The British artist Haroon Mirza has transformed a space at London's Lisson Gallery into a gleaming symphony of light, reverberation and echo with his newest installation, /o/o/o/o/. Its centrepiece, a reverberation chamber created by Mirza and his architect brother, Omar, will be lit by small, flashing LEDs that correspond to noise from speakers rigged in and about the chamber. The combination of constant, clanging noise and flashing light is set to offer a unique, otherworldly gallery-going experience.

“It aims to explore repetition and reverb in its different manifestations. I wanted to create a room that was the antithesis to the echo-less room I had built before,” says Mirza, referring to The National Apavilion of Then and Now, an anechoic chamber he made for the ILLUMInations exhibition at the Venice Biennale in 2011, where Mirza won the Promising New Artist Silver Lion award.

In another room of the Lisson show, Mirza's two turntables, loaded with different, tailor-made electronic pulses, will be played in unison to form an intricate groove.
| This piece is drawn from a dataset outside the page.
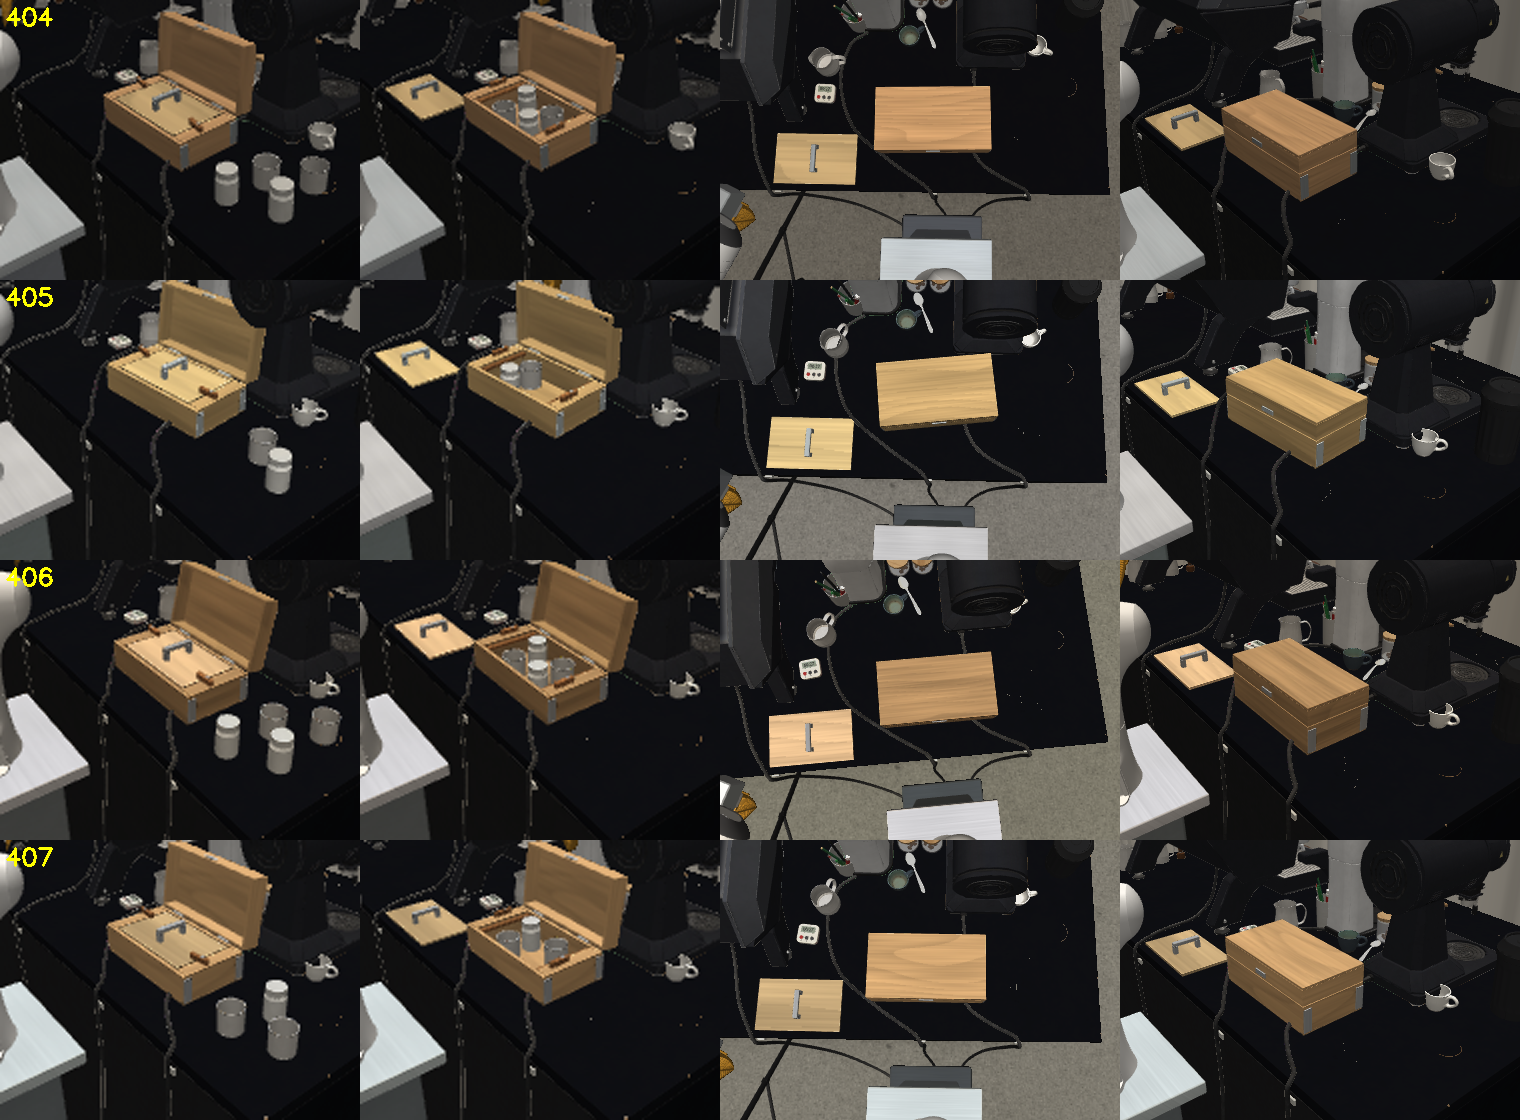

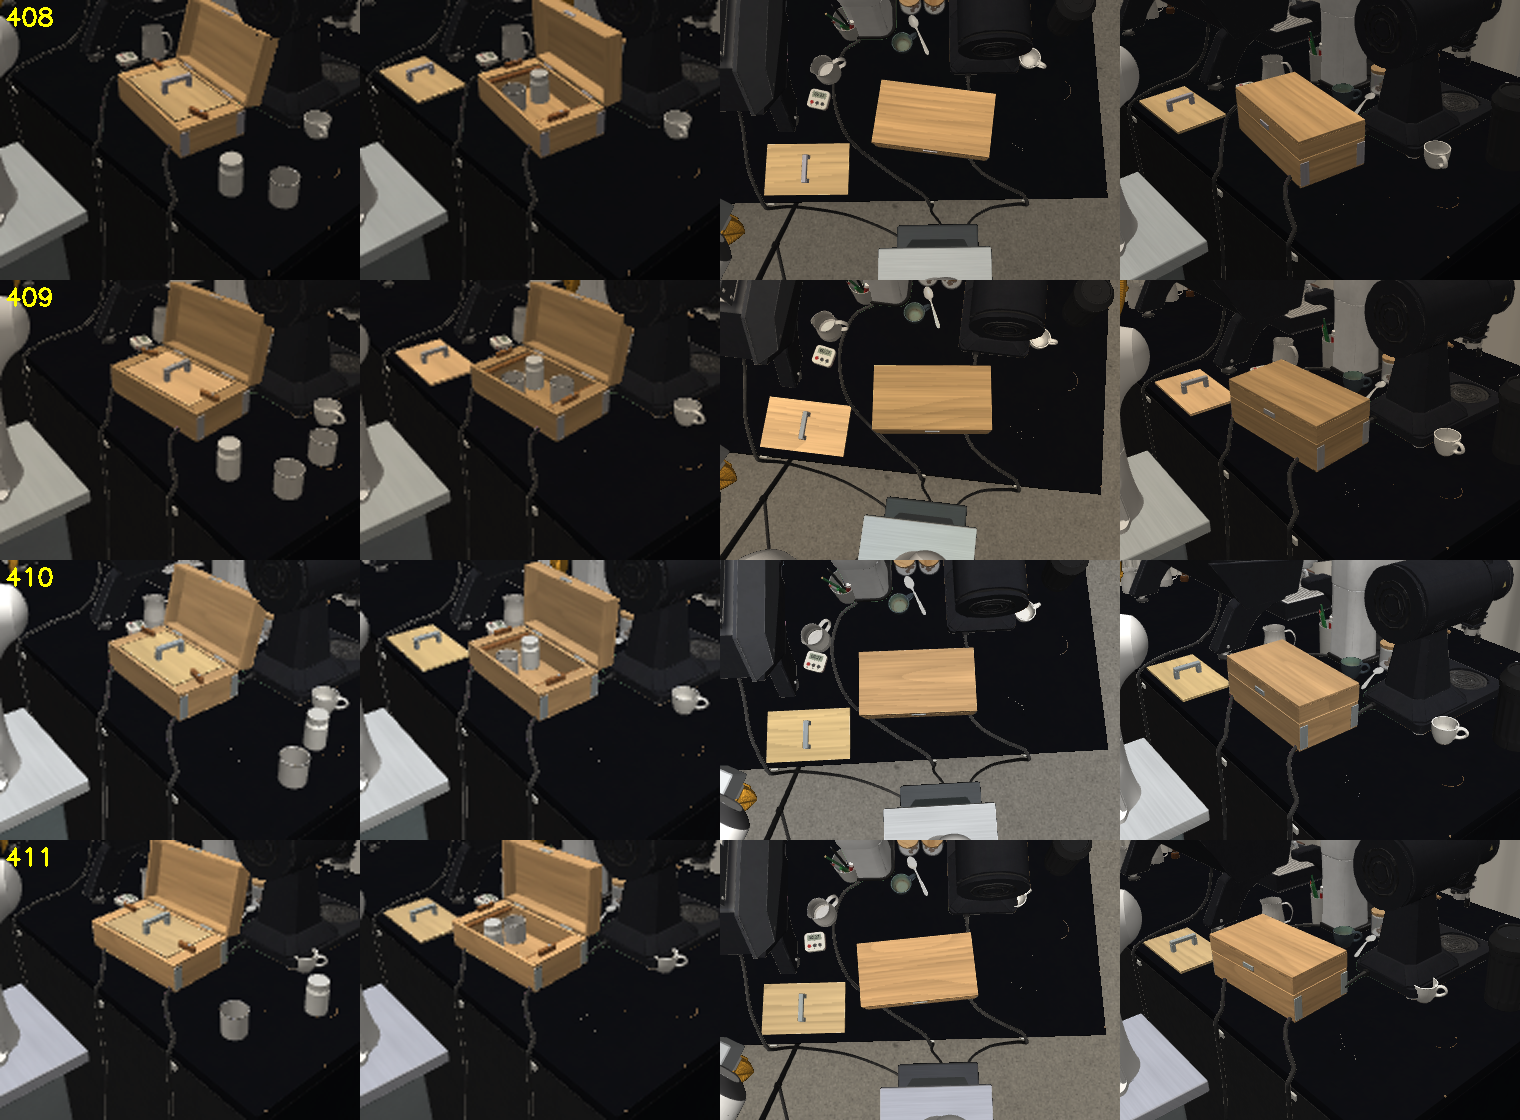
Musicians Dave Maclean, who drums for Django Django, and Nik Void of Factory Floor provide the beats.

The former DJ largely juxtaposes electronic and organic sound and light. “My work is about manipulating space and acoustics,” he says.

A recent tribute to his personal hero and club-anthem alchemist Carl Cox, Shelf for Carl Cox – which showed at Frieze New York earlier this month – saw a vintage speaker set blast out jarring beats of white noise.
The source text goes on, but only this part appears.